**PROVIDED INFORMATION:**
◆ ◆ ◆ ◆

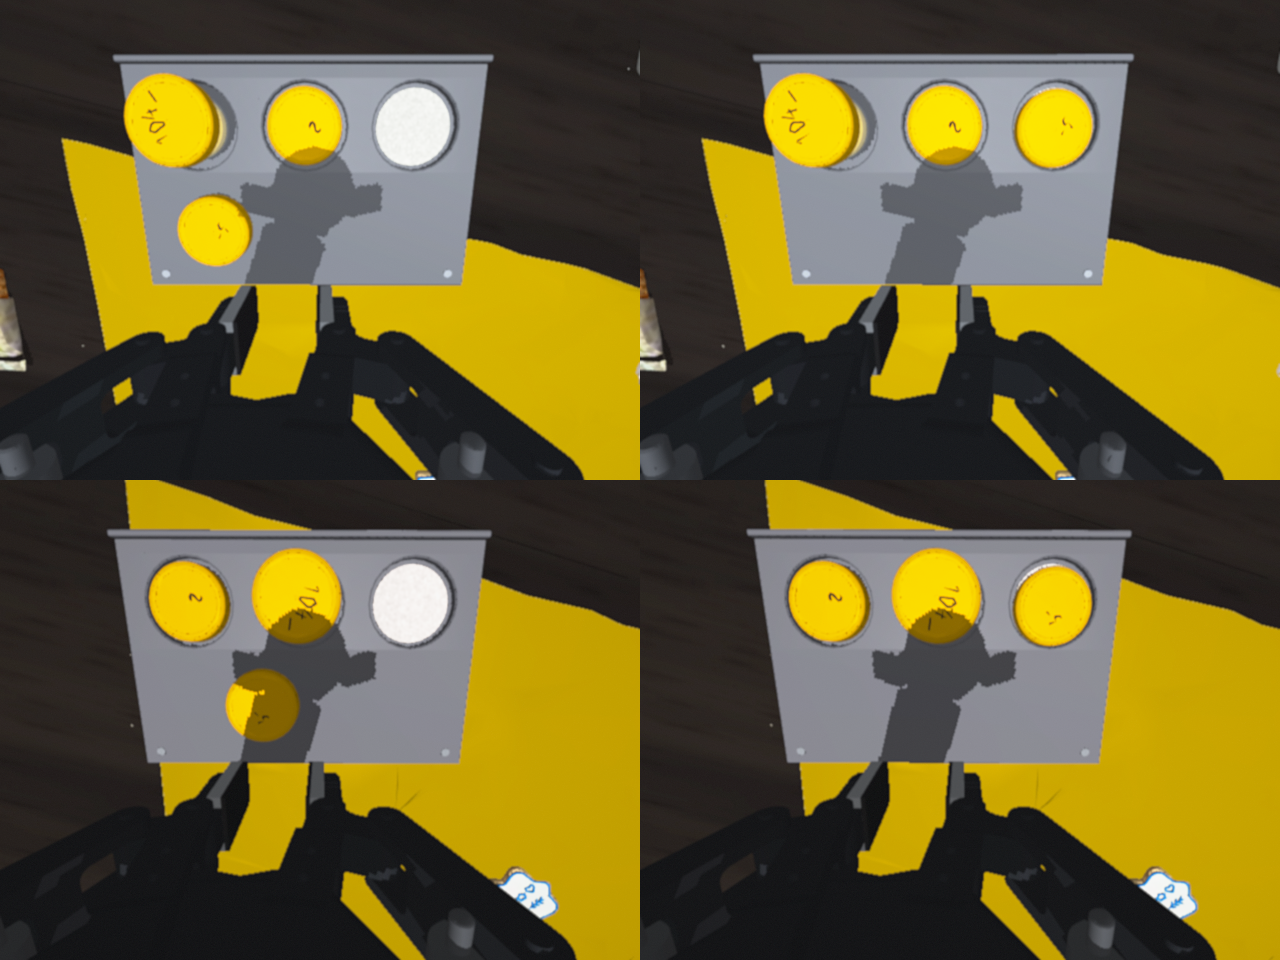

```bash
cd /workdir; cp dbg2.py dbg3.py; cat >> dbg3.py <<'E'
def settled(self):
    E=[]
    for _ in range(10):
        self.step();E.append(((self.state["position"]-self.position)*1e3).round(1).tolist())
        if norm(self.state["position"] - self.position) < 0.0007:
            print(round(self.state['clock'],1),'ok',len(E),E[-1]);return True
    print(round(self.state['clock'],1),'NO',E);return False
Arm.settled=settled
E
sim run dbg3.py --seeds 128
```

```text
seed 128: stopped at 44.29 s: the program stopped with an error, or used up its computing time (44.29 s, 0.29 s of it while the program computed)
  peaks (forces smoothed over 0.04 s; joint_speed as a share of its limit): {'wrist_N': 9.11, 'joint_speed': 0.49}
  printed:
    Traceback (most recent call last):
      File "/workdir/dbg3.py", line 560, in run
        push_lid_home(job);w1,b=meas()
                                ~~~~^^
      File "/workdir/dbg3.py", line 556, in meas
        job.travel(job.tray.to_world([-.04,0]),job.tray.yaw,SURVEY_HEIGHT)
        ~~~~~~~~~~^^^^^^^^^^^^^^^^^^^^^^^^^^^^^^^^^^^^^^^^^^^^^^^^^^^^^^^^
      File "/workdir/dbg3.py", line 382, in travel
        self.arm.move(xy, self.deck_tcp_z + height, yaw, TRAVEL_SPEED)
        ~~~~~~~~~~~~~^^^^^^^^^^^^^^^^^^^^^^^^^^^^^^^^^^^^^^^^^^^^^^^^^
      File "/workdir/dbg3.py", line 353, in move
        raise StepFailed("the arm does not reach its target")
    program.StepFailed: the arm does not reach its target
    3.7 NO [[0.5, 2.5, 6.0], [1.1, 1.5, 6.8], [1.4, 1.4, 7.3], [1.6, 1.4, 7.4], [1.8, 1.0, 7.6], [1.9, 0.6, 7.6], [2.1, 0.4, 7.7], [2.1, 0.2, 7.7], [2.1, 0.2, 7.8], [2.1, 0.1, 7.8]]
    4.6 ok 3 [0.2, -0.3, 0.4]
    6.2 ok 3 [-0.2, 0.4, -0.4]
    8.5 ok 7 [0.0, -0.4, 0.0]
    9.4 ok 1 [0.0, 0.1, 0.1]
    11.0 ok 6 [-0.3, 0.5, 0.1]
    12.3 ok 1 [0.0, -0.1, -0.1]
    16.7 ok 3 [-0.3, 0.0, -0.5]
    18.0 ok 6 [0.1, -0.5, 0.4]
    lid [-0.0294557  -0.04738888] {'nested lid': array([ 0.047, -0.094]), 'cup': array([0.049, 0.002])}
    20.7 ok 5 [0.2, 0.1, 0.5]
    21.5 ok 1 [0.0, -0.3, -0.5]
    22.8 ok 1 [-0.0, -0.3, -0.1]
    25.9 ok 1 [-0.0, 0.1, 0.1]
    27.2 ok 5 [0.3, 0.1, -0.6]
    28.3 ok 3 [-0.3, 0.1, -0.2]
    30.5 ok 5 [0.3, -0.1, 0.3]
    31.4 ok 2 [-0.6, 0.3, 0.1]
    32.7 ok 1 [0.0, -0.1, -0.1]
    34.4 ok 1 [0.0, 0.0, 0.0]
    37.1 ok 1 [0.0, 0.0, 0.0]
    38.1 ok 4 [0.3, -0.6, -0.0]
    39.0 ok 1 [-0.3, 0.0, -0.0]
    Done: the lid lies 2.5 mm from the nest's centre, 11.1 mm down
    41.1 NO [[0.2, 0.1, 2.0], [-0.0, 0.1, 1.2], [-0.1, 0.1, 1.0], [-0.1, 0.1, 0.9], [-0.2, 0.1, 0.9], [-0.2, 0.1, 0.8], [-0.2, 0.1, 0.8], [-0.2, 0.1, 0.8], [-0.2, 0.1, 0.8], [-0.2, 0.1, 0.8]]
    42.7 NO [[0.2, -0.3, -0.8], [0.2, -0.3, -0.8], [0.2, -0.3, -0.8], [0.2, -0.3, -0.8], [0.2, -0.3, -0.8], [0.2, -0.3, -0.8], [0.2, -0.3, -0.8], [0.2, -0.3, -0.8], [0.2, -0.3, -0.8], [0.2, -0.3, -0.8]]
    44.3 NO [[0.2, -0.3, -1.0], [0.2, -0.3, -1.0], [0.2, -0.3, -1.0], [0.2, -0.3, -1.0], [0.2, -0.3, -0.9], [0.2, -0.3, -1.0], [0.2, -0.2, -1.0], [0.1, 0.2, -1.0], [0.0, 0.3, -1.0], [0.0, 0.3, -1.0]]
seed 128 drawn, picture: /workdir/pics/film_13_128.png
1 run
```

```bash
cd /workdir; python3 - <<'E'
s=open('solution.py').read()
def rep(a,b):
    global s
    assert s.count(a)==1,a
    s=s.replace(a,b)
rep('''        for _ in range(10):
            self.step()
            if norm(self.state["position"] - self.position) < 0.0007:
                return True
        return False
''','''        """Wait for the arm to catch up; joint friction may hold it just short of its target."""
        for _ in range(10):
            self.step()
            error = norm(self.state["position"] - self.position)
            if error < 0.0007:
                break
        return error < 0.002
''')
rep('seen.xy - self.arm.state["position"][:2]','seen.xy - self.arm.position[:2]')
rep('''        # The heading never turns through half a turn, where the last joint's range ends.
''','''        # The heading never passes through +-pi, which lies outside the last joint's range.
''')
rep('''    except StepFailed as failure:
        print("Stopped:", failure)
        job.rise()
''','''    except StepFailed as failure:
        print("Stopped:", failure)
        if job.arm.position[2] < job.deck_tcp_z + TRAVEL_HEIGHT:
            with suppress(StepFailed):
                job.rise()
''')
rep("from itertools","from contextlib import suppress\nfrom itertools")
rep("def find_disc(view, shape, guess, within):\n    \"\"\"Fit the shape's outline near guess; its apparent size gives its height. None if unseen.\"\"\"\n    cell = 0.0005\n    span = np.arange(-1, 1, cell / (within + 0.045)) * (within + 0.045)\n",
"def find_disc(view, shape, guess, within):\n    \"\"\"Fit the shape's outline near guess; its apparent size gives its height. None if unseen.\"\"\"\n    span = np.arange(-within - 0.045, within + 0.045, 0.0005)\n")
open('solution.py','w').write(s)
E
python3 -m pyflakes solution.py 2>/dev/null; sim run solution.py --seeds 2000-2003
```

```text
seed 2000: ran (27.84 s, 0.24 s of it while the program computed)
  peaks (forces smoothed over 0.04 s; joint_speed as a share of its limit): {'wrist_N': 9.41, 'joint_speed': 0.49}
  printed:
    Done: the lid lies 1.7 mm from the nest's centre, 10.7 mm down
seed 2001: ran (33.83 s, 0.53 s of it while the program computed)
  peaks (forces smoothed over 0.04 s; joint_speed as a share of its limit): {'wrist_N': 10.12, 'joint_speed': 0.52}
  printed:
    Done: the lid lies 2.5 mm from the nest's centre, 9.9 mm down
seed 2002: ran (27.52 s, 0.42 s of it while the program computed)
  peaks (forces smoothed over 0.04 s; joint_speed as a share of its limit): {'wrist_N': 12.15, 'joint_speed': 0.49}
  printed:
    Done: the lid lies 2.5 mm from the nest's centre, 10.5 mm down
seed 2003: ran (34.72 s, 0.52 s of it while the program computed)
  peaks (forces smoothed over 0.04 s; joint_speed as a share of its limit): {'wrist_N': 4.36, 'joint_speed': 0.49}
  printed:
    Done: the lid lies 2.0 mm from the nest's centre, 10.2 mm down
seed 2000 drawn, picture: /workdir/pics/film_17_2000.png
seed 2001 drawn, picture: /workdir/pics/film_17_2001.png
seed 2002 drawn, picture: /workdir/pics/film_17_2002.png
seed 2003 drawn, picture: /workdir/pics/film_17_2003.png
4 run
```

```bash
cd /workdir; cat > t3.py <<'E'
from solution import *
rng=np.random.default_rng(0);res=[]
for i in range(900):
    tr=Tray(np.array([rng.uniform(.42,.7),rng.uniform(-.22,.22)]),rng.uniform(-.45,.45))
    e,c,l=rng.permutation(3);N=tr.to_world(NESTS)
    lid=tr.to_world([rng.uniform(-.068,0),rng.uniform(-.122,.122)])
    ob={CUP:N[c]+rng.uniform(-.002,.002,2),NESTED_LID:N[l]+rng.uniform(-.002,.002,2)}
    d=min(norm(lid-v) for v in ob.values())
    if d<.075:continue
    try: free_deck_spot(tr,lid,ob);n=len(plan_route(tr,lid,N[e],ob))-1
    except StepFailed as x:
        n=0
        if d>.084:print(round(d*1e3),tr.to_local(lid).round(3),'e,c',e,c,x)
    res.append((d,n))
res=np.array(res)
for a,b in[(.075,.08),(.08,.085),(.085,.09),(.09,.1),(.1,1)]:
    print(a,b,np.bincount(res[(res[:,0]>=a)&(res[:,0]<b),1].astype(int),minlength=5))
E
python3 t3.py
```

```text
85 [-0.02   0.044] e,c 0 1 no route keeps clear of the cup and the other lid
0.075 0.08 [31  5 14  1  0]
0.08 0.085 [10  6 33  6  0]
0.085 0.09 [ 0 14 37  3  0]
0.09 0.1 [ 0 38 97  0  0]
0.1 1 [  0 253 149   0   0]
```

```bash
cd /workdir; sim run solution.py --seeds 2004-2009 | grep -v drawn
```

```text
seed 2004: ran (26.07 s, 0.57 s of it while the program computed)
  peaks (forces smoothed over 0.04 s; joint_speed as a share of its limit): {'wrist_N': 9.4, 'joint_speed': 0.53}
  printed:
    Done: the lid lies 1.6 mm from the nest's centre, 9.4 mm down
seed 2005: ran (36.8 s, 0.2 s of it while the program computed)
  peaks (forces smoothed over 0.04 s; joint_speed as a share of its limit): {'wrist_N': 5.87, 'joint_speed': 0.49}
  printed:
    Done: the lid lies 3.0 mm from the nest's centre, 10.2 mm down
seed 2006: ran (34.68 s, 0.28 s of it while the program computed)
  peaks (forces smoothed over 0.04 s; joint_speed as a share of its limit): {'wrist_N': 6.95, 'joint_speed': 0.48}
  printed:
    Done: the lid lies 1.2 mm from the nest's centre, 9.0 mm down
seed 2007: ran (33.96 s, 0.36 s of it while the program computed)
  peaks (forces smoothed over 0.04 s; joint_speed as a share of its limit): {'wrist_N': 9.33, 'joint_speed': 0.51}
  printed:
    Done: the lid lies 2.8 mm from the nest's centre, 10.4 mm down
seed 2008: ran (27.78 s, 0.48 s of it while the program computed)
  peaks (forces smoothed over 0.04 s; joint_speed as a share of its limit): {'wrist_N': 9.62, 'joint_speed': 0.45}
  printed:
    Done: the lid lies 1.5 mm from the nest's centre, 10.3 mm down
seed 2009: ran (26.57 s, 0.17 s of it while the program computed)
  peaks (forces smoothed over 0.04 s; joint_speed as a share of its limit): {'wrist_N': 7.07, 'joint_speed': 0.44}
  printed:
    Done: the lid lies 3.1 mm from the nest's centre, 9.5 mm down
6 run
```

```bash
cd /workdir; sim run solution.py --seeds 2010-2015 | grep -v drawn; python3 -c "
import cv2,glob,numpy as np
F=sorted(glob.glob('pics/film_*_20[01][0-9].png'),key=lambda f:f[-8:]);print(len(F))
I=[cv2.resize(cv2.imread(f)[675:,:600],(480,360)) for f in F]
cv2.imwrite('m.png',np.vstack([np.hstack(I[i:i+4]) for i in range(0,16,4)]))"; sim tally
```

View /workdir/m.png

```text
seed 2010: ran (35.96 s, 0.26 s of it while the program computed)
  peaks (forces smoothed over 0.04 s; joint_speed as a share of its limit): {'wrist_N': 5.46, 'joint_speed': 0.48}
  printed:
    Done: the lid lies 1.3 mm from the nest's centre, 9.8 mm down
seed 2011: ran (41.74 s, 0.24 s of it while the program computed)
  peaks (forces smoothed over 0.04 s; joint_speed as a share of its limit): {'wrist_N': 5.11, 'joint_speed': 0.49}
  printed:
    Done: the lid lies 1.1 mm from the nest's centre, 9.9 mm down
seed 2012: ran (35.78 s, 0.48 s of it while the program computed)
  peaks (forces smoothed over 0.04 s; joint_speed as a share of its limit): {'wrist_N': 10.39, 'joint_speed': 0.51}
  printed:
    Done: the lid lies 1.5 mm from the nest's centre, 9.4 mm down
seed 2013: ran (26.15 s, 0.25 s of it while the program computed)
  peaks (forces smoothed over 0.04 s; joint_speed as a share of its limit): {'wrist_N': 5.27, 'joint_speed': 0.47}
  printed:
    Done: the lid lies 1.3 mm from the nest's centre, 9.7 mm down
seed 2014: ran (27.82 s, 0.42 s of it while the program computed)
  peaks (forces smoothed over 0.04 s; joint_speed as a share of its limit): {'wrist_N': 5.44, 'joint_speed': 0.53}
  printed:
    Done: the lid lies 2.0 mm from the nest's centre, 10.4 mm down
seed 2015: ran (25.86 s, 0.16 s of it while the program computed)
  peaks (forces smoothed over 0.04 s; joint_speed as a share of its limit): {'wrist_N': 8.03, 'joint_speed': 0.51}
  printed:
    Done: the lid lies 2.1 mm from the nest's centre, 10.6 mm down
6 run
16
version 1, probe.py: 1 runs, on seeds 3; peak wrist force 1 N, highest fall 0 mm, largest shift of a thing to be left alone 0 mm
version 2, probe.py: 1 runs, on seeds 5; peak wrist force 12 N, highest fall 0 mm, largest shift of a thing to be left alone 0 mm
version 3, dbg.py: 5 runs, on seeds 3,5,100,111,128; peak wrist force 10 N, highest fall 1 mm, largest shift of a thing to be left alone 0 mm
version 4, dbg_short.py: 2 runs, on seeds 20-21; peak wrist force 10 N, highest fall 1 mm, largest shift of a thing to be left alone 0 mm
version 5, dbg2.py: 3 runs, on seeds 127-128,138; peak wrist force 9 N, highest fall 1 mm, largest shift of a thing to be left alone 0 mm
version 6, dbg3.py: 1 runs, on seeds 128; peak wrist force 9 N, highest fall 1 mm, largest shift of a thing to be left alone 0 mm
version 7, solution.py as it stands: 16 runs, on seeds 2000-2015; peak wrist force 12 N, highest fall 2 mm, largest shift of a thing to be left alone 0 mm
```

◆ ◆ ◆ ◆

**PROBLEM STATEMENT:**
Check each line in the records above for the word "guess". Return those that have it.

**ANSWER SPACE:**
rep("def find_disc(view, shape, guess, within):\n    \"\"\"Fit the shape's outline near guess; its apparent size gives its height. None if unseen.\"\"\"\n    cell = 0.0005\n    span = np.arange(-1, 1, cell / (within + 0.045)) * (within + 0.045)\n",
"def find_disc(view, shape, guess, within):\n    \"\"\"Fit the shape's outline near guess; its apparent size gives its height. None if unseen.\"\"\"\n    span = np.arange(-within - 0.045, within + 0.045, 0.0005)\n")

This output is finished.